CellOrigin’s DLL3 CAR-T Accepted by CDE, China Leads Global DLL3 Therapeutic Development

August 2, 2025 – The clinical trial application for SNC115, a DLL3-targeting chimeric antigen receptor (CAR) gene-modified T cell injection developed by CellOrigin Biotech, has been accepted for review by the Center for Drug Evaluation (CDE) of China’s National Medical Products Administration (NMPA). The investigational therapy is intended for the treatment of relapsed or refractory small cell lung cancer (SCLC) and/or other neuroendocrine carcinomas.

Source: CDE Official Website

SNC115 incorporates an innovative, proprietary armored CAR design, which has demonstrated superior activity compared to conventional CAR constructs in preclinical studies. Additionally, CellOrigin Biotech has established robust and stable CMC (Chemistry, Manufacturing, and Controls) capabilities for cell production, significantly reducing ex vivo T-cell expansion time and shortening patient wait times—a critical advantage for late-stage cancer patients.

China Takes the Lead in DLL3-Targeted Therapy Development

In the field of oncology therapeutics, the DLL3 target, dormant for nearly two decades, is now revolutionizing the treatment landscape for small cell lung cancer (SCLC) and other neuroendocrine tumors with disruptive potential. In 2024, the world’s first DLL3-targeted therapy, Tarlatamab, received accelerated FDA approval, marking a major breakthrough in the transition from theoretical exploration to clinical application for this target.

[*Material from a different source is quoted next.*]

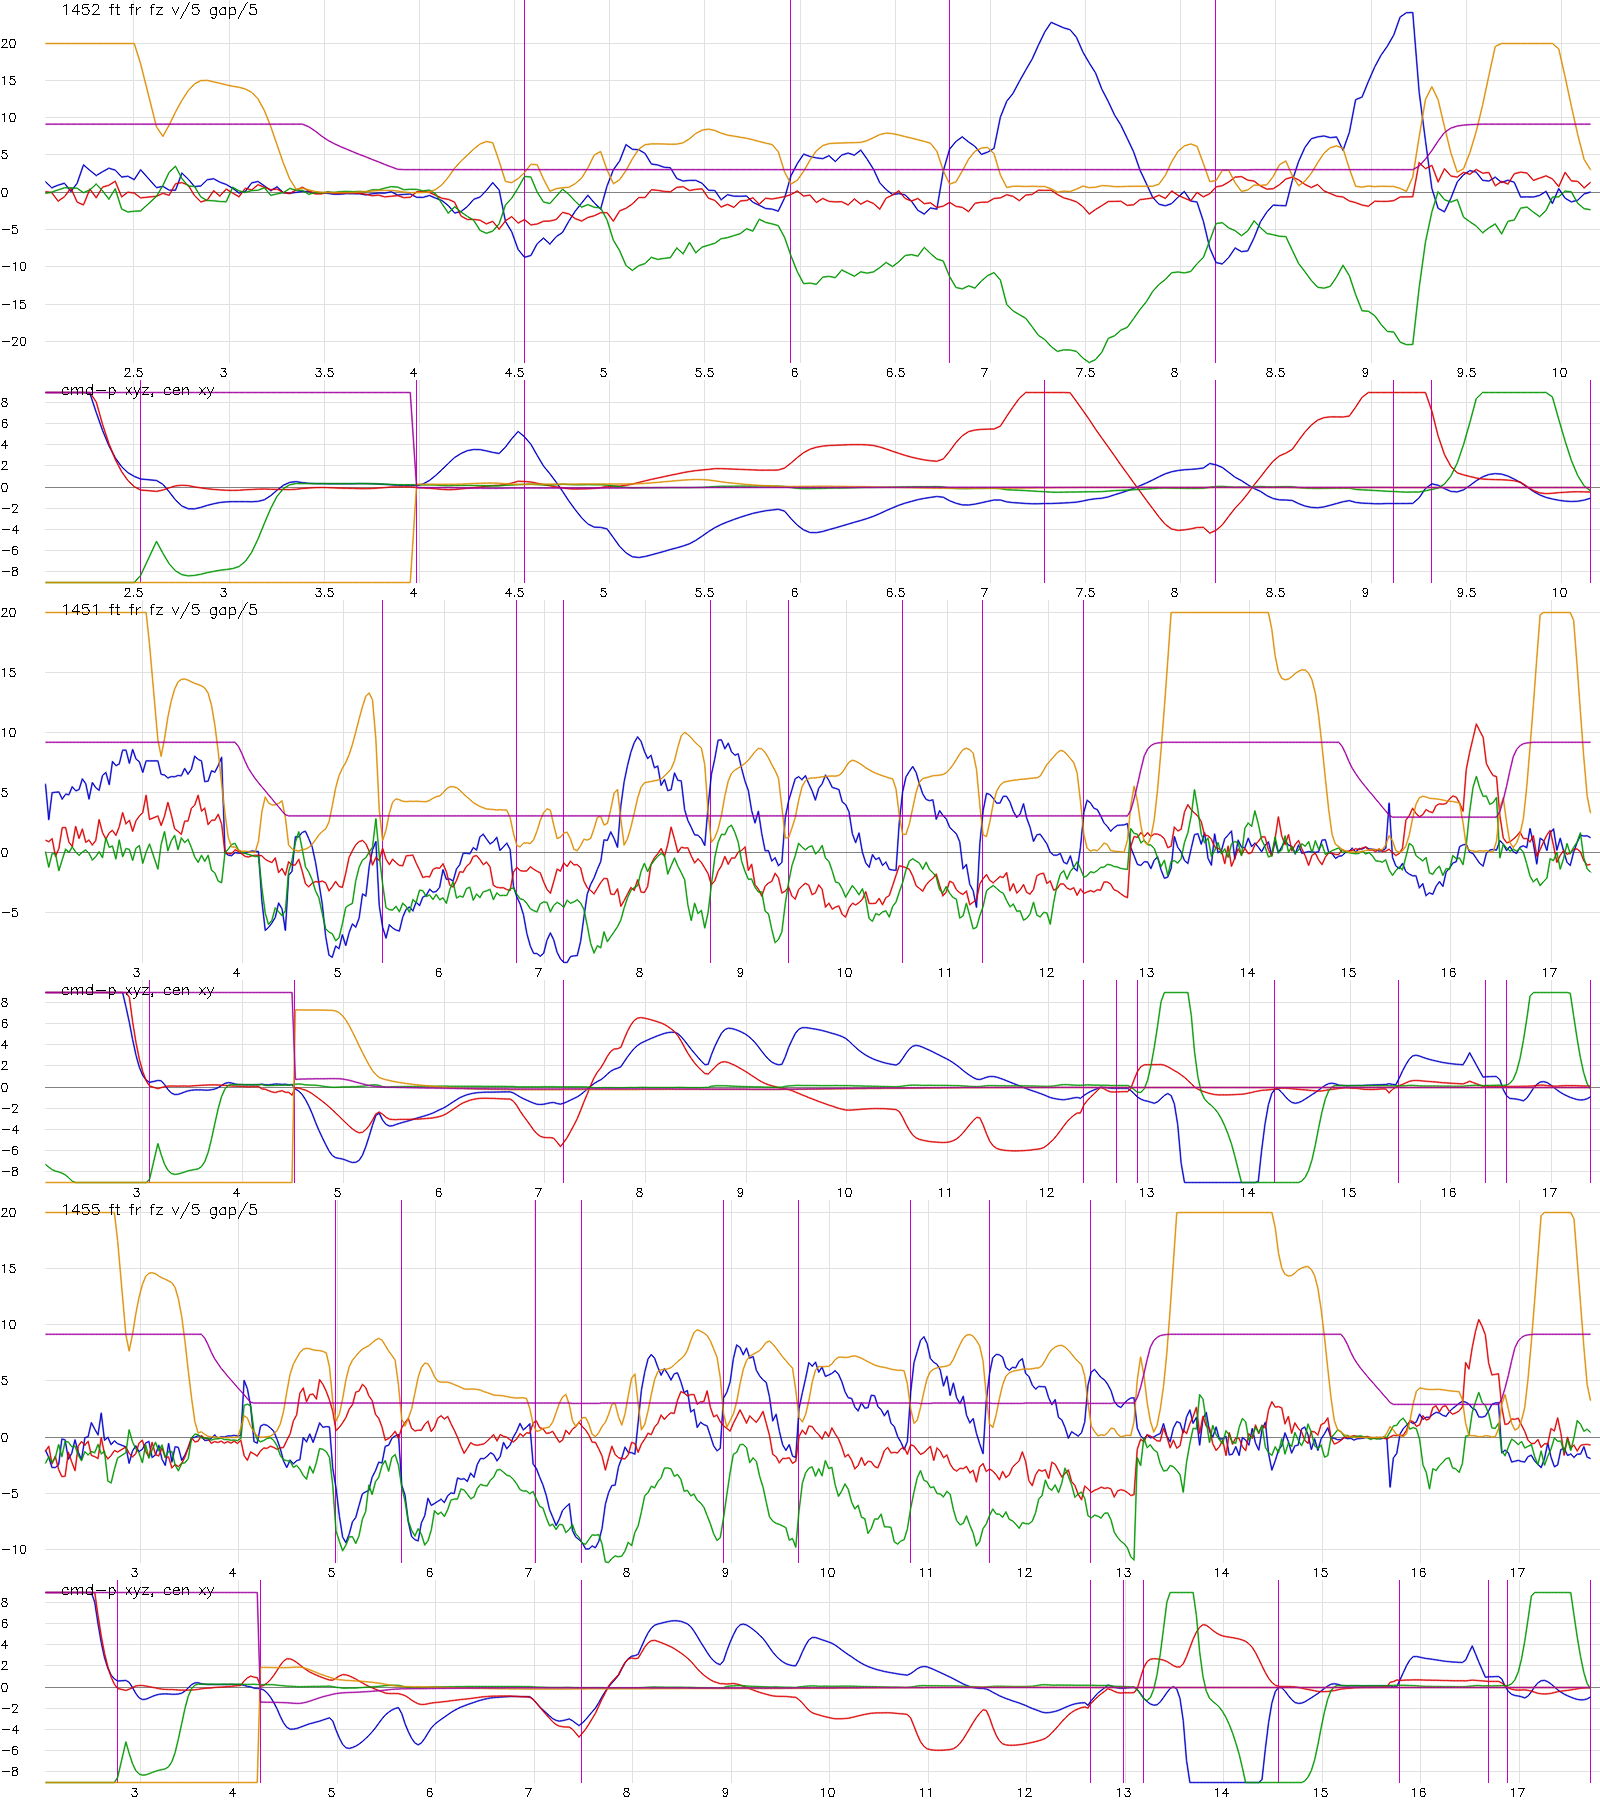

This milestone shattered the long-standing reliance on PD-1 inhibitors combined with chemotherapy as the only treatment option for extensive-stage small cell lung cancer (ES-SCLC), offering new hope to patients.

A single flower does not make spring, while a hundred flowers in full bloom bring spring to the garden. According to the Patsnap database, there are currently 78 DLL3-targeted pipelines in development globally. Among them, four are in Phase 2 clinical trials, and 13 are in Phase 1.

The DLL3 arena has attracted top-tier pharmaceutical companies worldwide, with competition intensifying. Chinese innovators such as Hengrui and Innovent have rapidly entered the field through business development (BD) collaborations, seizing early opportunities. Meanwhile, multinational corporations (MNCs) like Novartis and Merck have accelerated the integration of cutting-edge technologies through acquisitions, building a cross-border, multi-platform competitive network.

In terms of quantity, Chinese pharmaceutical companies account for more than half of the global DLL3 developers, with their R&D progress leading the world—a testament to the rise of China’s innovation capabilities.

Looking ahead, as frontline clinical trial data continues to emerge and multiple technological approaches such as bispecific antibodies, ADCs, and cell therapies advance synergistically, the DLL3 target is poised to evolve from a “high-potential candidate” into a new pillar of precision oncology. This promises patients more effective and less toxic treatment options, ushering in a new chapter for neuroendocrine tumor therapy.